Mr. Cohen recalled playing an intimate role in concealing or spinning away scandals that could have torpedoed Mr. Trump’s 2016 presidential campaign. None was bigger than when a porn star, Stormy Daniels, shopped her story of a sexual liaison with Mr. Trump. That account posed a “catastrophic” threat, Mr. Cohen explained, threatening to compound Mr. Trump’s struggle to attract women voters.
“Total disaster,” Mr. Cohen quoted Mr. Trump saying. “Women will hate me.”
As jurors jotted copious notes, Mr. Cohen said that Mr. Trump did not confirm whether Ms. Daniels’s story was true, but acknowledged knowing her and called her “a beautiful woman.” And when Mr. Cohen was unable to quash the story promptly, Mr. Trump blamed him.

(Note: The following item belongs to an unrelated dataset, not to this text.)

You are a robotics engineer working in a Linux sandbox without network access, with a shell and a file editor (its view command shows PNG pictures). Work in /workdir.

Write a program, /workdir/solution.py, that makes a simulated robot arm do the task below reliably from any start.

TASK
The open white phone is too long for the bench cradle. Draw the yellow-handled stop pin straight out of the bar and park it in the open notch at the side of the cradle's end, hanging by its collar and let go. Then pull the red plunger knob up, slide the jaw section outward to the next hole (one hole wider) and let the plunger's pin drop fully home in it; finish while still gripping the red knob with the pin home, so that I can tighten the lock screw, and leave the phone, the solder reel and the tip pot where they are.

“I thought you had this under control,” Mr. Cohen recalled Mr. Trump’s saying, drawing a scoff and a laugh from the defendant, who had been shaking his head through much of the testimony.
Mr. Cohen’s star turn marked the climax of prosecutors’ case as they formally introduced the jury to a witness who has loomed over the trial and could trigger the former president’s downfall. He illustrated the architecture of the evidence, offering firsthand corroboration of what jurors have heard from other witnesses and weaving a sprawling cast of characters into a single narrative.
In a crucial passage of testimony, Mr. Cohen directly tied Mr. Trump to a hush-money deal that kept Ms. Daniels quiet. Mr. Trump, he said, initially conveyed a general instruction: “Just take care of it.” But once Mr. Trump decided to strike the deal with Ms. Daniels, he ordered Mr. Cohen, “Just do it.”
Mr. Cohen ultimately did it — paying $130,000 in hush money to Ms. Daniels, silencing her in the campaign’s critical waning days. Once Mr. Trump was in the White House, he reimbursed Mr. Cohen, and, according to prosecutors, orchestrated a plan to falsify records that disguised the repayment as ordinary legal expenses. The prosecutors, who are expected to conclude their case this week, charged the former president with 34 felony counts of falsifying business records, a scheme they say he engineered to salvage his election chances.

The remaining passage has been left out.